What Makes Reciprocity Tick
Humans and other animals exchange benefits in several ways, known technically as reciprocity mechanisms. No matter what the mechanism, the common thread is that benefits find their way back to the original giver.
 
Reciprocity mechanism   Key features
Symmetry-based
"We're buddies"
Mutual affection between two parties prompts similar behavior in both directions without need to keep track of daily give-and-take, so long as the overall relationship remains satisfactory. Possibly the most common mechanism of reciprocity in nature, this kind is typical of humans and chimpanzees in close relationships.

Example
: Chimpanzee friends associate, groom together and support each other in fights.
     
Attitudinal
"If you're nice, I'll be nice"
Parties mirror one another's attitudes, exchanging favors on the spot. Instant attitudinal reciprocity occurs among monkeys, and people of ten rely on it with strangers.

 Example: Capuchins share food with those who help them pull a treat-laden tray.
     
Calculated
"What have you done for me lately?"
Individuals keep track of the benefits they exchange with particular partners, which helps them decide to whom to return favors. This mechanism is typical of chimpanzees and common among people in distant and professional relationships.
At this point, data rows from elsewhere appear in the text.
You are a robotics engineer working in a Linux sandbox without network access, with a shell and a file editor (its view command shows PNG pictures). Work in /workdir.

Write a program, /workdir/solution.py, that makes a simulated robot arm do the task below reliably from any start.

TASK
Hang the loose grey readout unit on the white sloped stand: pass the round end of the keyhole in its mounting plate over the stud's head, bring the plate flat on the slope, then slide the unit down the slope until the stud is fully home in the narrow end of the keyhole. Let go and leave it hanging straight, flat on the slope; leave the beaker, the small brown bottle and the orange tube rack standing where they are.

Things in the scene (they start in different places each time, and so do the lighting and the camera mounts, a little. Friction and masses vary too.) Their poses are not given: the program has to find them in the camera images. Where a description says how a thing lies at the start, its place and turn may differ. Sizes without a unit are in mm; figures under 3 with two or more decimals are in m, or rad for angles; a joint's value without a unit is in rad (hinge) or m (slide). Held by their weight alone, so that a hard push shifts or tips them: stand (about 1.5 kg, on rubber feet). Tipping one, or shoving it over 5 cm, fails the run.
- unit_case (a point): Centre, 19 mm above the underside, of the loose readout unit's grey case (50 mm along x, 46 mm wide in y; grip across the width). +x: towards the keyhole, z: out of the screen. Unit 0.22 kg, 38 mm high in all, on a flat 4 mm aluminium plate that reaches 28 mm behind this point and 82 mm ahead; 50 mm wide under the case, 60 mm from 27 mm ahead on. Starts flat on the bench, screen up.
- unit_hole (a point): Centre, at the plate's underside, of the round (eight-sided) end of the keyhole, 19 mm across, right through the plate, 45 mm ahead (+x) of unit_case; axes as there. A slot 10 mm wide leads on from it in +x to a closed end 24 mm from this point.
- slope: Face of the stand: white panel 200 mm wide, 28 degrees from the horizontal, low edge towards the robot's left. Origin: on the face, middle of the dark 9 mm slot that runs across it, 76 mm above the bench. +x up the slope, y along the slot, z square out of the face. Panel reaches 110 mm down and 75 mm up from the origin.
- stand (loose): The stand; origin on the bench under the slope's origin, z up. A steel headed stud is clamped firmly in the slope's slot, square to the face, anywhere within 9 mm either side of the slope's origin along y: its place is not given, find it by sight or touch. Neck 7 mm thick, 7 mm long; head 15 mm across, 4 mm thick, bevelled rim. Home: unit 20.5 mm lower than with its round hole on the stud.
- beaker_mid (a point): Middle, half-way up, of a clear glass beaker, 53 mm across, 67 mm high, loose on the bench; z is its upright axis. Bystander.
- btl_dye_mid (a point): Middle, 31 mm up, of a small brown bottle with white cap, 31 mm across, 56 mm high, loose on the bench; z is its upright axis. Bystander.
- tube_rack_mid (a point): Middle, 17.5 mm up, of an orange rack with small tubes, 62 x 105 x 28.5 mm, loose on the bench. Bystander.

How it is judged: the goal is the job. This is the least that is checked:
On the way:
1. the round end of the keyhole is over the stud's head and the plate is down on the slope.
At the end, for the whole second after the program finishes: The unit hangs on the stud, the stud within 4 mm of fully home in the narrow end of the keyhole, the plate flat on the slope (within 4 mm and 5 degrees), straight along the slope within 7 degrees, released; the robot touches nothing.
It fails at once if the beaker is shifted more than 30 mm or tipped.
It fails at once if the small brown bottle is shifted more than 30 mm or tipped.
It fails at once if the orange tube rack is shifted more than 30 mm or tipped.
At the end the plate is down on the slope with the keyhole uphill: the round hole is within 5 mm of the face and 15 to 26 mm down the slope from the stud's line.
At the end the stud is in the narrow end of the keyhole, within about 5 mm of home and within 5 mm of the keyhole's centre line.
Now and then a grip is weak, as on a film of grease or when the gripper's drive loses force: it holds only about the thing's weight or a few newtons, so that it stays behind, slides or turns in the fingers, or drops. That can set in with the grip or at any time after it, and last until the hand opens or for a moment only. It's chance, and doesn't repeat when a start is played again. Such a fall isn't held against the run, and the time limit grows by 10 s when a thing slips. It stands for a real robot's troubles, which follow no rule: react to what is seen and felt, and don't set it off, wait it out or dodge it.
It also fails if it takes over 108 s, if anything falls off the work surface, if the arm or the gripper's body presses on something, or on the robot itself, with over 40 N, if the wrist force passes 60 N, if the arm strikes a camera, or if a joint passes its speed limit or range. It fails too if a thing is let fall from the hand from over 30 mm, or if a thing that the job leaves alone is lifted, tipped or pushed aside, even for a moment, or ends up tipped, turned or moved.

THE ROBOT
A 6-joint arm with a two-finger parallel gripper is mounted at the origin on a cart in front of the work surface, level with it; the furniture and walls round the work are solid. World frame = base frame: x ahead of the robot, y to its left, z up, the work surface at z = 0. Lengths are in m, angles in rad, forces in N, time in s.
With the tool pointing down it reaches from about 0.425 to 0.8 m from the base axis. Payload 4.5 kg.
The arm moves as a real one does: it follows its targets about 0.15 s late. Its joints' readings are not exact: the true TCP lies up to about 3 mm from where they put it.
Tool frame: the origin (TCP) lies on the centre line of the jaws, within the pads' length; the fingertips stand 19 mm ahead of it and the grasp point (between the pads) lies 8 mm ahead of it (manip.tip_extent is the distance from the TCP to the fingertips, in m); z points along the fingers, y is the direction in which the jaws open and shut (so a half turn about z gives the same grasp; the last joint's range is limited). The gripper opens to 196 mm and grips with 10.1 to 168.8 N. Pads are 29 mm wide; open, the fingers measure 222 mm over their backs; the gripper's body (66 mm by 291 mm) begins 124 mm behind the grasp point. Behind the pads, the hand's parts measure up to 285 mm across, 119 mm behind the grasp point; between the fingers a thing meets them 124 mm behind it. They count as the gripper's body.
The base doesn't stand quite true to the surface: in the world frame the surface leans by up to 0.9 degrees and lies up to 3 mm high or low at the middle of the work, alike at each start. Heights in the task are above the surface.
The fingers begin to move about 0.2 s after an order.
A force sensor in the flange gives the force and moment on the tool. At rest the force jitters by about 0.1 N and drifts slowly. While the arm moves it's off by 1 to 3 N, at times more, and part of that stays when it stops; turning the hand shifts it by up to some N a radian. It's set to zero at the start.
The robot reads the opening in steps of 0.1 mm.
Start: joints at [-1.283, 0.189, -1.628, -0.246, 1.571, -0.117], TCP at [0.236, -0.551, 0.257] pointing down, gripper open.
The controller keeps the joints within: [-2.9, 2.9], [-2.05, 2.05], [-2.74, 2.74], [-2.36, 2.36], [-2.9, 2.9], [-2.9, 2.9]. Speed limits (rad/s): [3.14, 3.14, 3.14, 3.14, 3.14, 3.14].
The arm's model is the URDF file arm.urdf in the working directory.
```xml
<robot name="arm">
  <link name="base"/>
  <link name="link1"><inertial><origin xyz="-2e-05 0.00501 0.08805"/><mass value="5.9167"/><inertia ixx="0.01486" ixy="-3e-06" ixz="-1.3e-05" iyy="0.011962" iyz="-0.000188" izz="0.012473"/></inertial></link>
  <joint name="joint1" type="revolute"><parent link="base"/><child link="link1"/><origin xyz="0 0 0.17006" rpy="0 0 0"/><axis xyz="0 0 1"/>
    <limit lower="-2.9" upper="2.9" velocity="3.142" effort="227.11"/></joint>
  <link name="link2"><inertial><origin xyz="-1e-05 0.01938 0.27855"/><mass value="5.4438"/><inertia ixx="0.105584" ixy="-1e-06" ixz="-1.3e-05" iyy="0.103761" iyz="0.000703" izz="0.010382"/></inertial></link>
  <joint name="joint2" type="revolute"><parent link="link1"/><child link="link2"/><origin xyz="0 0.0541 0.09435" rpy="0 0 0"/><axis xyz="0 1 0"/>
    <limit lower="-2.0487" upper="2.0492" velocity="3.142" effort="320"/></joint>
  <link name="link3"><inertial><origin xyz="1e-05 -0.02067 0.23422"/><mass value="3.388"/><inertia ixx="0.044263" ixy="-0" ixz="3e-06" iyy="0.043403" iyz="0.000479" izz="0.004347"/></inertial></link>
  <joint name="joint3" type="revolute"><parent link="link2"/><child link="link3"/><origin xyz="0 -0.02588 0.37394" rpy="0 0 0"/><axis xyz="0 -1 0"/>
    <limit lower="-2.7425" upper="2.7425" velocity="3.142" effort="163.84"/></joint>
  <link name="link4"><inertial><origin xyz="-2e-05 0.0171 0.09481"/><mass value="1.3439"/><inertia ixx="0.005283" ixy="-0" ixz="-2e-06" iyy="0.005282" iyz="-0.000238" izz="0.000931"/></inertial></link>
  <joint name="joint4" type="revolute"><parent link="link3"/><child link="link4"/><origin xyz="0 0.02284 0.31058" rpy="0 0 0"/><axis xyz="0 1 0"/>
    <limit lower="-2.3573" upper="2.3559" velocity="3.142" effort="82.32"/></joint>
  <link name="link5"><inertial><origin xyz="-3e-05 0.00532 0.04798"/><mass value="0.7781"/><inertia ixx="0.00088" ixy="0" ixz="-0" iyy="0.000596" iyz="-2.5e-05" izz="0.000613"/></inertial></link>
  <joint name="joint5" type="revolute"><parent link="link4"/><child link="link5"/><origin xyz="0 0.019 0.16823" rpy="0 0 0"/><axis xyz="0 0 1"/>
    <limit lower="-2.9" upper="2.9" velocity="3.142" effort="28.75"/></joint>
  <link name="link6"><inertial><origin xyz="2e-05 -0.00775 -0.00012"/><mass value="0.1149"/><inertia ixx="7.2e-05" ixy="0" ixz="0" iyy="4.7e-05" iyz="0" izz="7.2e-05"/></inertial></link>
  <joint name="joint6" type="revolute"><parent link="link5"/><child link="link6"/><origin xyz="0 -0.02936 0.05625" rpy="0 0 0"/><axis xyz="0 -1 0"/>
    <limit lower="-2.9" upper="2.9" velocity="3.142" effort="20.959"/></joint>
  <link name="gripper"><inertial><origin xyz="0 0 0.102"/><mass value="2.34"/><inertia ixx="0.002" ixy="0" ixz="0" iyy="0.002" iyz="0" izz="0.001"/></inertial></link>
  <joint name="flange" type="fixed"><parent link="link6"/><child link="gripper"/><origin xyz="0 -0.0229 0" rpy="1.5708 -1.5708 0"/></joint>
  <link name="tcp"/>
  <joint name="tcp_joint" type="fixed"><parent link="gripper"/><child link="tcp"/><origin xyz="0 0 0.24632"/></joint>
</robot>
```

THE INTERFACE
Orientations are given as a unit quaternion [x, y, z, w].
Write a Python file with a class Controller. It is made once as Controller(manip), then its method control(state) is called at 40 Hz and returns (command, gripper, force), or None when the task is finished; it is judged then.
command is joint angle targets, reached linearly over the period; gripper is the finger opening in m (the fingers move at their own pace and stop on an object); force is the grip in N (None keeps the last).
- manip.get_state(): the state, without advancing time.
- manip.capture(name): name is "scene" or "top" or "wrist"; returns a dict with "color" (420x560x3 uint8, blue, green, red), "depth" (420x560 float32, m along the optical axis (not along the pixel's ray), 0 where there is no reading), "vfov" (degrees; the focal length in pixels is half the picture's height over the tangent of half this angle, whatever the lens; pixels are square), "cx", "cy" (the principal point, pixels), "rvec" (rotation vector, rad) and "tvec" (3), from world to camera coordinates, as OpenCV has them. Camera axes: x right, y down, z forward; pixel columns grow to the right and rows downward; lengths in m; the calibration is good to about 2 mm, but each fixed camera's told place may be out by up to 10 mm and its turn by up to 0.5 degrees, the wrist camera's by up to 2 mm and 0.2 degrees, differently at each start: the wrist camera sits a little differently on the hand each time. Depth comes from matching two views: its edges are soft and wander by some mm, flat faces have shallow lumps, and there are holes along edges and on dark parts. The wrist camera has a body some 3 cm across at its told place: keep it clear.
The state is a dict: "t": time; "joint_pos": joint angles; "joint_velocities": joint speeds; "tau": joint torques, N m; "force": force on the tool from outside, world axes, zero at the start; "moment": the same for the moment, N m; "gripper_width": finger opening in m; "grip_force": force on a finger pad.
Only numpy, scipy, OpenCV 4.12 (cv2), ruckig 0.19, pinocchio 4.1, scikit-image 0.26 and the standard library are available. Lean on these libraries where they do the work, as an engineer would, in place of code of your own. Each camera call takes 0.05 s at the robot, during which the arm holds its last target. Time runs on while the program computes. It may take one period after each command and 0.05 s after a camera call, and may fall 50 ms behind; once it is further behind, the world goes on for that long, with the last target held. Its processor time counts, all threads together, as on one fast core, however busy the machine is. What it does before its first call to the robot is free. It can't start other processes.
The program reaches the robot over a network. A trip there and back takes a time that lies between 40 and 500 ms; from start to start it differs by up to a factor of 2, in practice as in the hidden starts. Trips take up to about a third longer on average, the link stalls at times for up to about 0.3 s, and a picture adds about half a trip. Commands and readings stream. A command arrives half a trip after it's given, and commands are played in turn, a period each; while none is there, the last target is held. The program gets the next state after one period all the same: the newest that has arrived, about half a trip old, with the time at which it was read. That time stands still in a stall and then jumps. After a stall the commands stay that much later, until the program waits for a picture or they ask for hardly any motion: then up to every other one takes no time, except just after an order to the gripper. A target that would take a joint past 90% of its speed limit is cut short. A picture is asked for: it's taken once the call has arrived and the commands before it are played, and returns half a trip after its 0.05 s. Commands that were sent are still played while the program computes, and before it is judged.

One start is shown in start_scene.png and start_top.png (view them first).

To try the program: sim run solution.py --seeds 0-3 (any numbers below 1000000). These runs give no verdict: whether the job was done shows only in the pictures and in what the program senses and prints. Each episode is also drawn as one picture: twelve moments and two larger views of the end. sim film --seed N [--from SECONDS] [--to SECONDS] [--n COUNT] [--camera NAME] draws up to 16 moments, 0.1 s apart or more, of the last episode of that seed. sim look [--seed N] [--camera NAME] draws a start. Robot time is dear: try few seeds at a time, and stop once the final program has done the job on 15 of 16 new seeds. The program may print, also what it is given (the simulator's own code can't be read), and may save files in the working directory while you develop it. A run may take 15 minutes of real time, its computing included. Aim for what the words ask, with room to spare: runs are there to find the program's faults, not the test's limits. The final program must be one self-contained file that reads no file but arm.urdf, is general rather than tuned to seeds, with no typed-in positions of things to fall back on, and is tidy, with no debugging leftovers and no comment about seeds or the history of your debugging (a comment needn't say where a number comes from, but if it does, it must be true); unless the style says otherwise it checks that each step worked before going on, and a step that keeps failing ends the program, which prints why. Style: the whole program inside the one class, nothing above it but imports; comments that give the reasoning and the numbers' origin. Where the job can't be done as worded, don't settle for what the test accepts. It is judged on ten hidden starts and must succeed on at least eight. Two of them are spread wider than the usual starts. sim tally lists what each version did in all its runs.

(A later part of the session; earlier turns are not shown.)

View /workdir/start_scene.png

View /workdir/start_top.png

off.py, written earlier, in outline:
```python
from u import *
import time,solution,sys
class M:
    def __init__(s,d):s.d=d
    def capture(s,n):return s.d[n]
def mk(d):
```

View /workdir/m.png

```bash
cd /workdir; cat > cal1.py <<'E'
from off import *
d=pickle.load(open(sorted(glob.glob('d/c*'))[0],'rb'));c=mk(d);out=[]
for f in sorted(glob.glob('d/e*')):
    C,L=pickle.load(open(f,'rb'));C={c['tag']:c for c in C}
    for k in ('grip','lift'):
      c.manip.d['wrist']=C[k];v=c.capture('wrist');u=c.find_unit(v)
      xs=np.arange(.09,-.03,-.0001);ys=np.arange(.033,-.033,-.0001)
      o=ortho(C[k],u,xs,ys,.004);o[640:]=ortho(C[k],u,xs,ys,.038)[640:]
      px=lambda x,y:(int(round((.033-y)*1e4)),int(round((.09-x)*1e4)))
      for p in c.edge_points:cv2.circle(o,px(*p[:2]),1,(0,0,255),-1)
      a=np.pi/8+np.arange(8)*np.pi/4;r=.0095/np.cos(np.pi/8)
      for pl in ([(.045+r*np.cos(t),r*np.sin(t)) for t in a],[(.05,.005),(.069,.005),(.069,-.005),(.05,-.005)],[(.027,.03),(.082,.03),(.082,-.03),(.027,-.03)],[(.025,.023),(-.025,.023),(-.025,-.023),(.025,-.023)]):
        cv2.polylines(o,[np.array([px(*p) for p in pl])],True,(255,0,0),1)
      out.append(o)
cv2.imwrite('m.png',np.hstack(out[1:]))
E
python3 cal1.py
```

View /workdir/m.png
Example: Chimpanzees can expect food in the afternoon from those they groomed in the morning.

Biological Markets
Because reciprocity requires partners, partner choice ranks as a central issue in behavioral economics. The hand-me-down housing of hermit crabs is exceedingly simple compared with the interactions among primates, which involve multiple partners exchanging multiple currencies, such as grooming, sex, support in fights, food, babysitting and so on. This "marketplace of services," as I dubbed it in Chimpanzee Politics, means that each individual needs to be on good terms with higher-ups, to foster grooming partnerships and-if ambitious-to strike deals with like-minded others. Chimpanzee males form coalitions to challenge the reigning ruler, a process fraught with risk. After an overthrow, the new ruler needs to keep his supporters contented: an alpha male who tries to monopolize the privileges of power, such as access to females, is unlikely to keep his position for long. And chimps do this without having read Niccola Machiavelli.
    With each individual shopping for the best partners and selling its own services, the framework for reciprocity becomes one of supply and demand, which is precisely what Ronald Noë and Peter Hammerstein, then at the Max Planck Institute for Behavioral Physiology in Seewiesen, Germany, had in mind with their biological market theory. This theory, which applies whenever trading partners can choose with whom to deal, postulates that the value of commodities and partners varies with their availability. Two studies of market forces elaborate this point: one concerns the baby market among baboons, the other the job performance of small fish called cleaner wrasses.
    Like all primate females, female baboons are irresistibly attracted to infants-not only their own but also those of others. They give friendly grunts and try to touch them. Mothers are highly protective, however, and reluctant to let anyone handle their precious newborns. To get close, interested females groom the mother while peeking over her shoulder or underneath her arm at the baby. After a relaxing grooming session, a mother may give in to the groomer's desire for a closer look. The other thus buys infant time. Market theory predicts that the value of babies should go up if there are fewer around. In a study of wild chacma baboons in South Africa, Louise Barrett of the University of Liverpool and Peter Henzi of the University of Central Lancashire, both in England, found that, indeed, mothers of rare infants were able to extract a higher price (longer grooming) than mot hers in a troop full of babies.

BABOON FEMALES pay a price in grooming to get a peek at a new infant; the fewer the infants, the longer the grooming required. The value of commodities - baby baboons in this case - increases as their availability decreases.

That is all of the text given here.